決定的な違い
Hay Day もスターデューバレーも農場ゲームですが、解決しようとしている課題はまったく別物です。
Hay Day が応えるのは——「昼休みにスマホで10分だけ遊べる農場ゲームがほしい」。
スターデューバレー が応えるのは——「100時間でも没頭できる、奥深くて中身の濃いゲームがほしい」。

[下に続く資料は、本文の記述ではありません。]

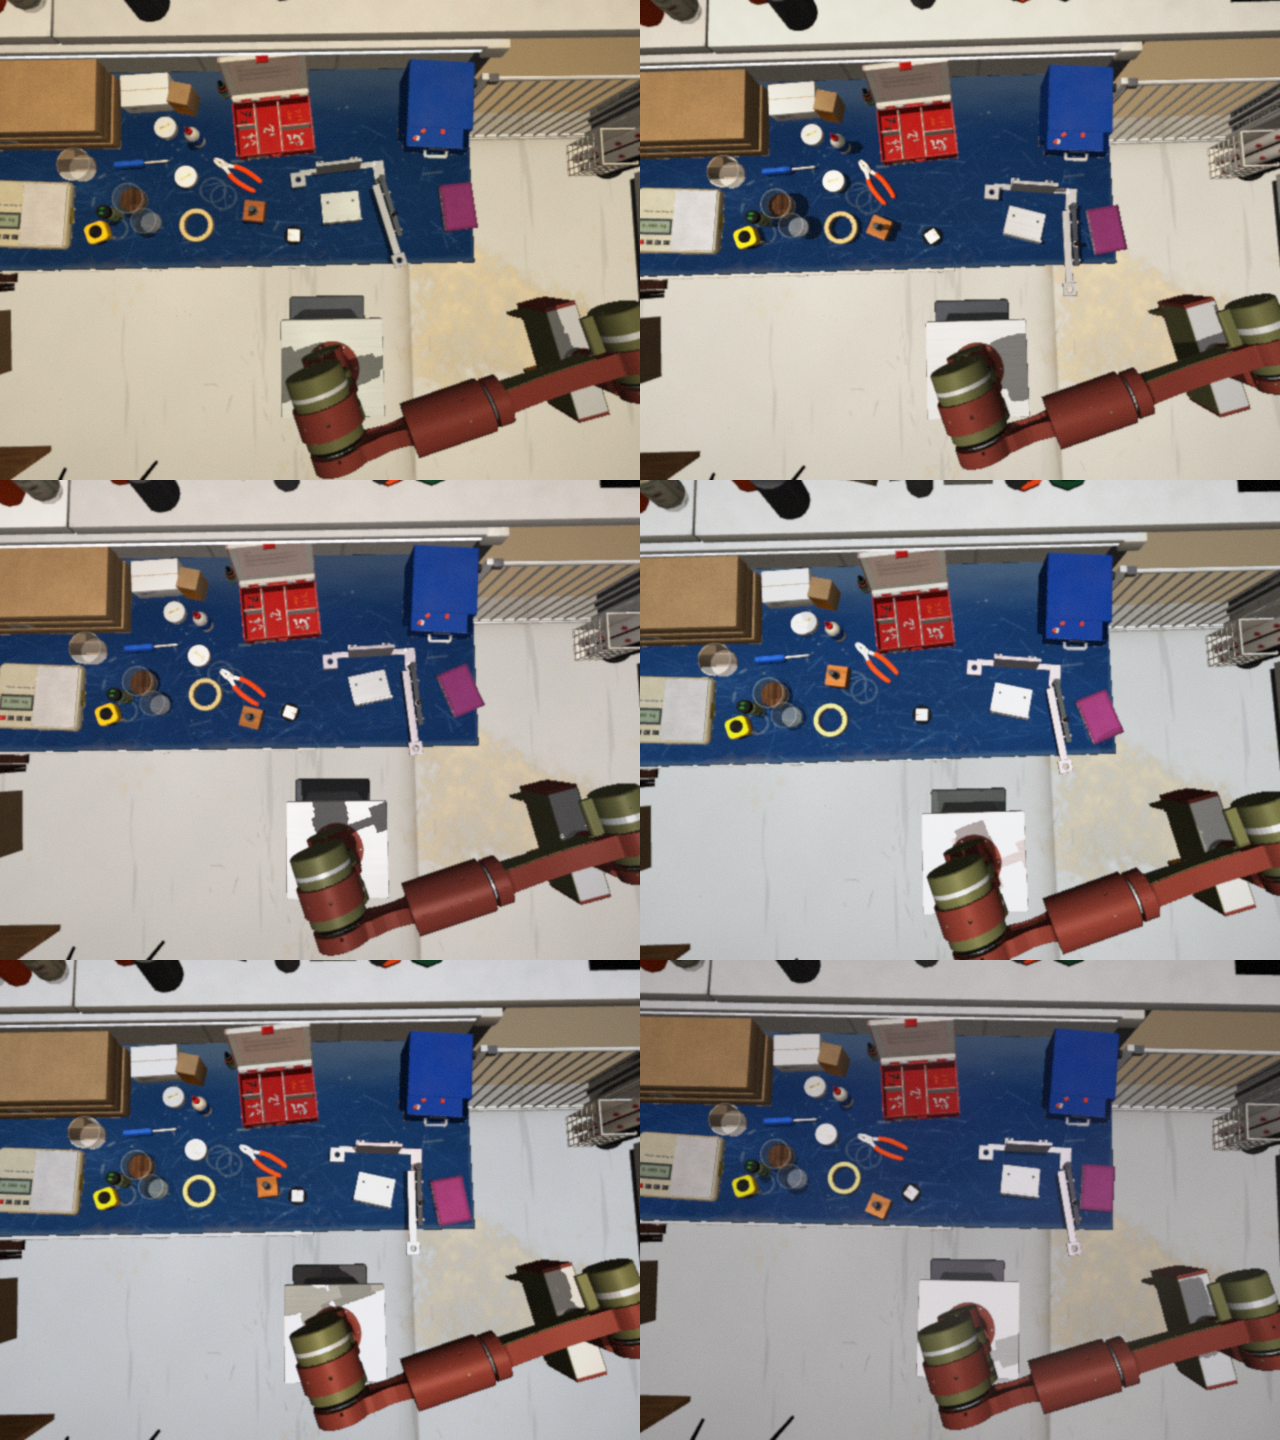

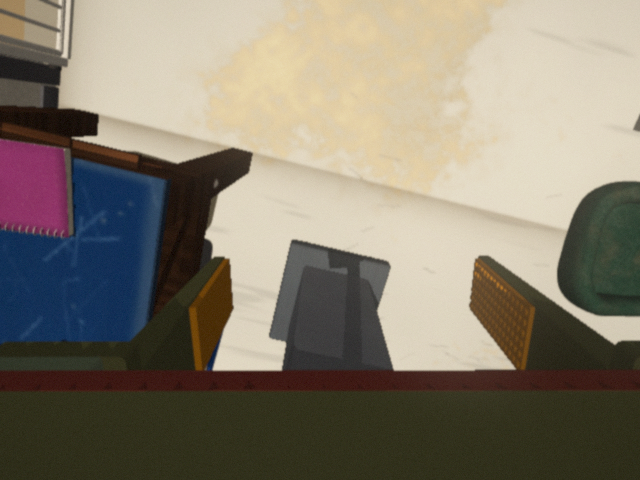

もし「客観的に優れているのはどっち?」を知りたいなら——コンテンツ量、システムの奥深さ、批評家からの評価、いずれもスターデューバレーが上回ります。でも「どっちが優れているか」は的外れな問いです。本当に問うべきは、「自分の実際の遊び方に合うのはどっちか」なのです。
ラウンド1:ゲームループ
Hay Day
Hay Day のループはこうです。作物を育てる → それを機械に投入する → 加工品を売る → 稼いだお金で農場を拡張する。すべてがリアルタイムで進行し、留守中も作物は育ち、寝ている間も機械は生産を続けます。1回のセッションは、成果物を回収して次のバッチを仕込むことが中心になります。
セッションは5〜10分、モバイル向けに設計されています。アプリを開く、収穫する、機械を補充する、種をまく、注文を確認する、アプリを閉じる。これがゲームのすべてで、しかも完成度高くまとまっています。
スターデューバレー
スターデューバレーのループはこうです。昼間は農作業 → 午後は採掘 → 移動中は採集 → 村人と交流 → 夜のうちに加工 → これを季節が終わるまで繰り返し、さらに何年も繰り返す。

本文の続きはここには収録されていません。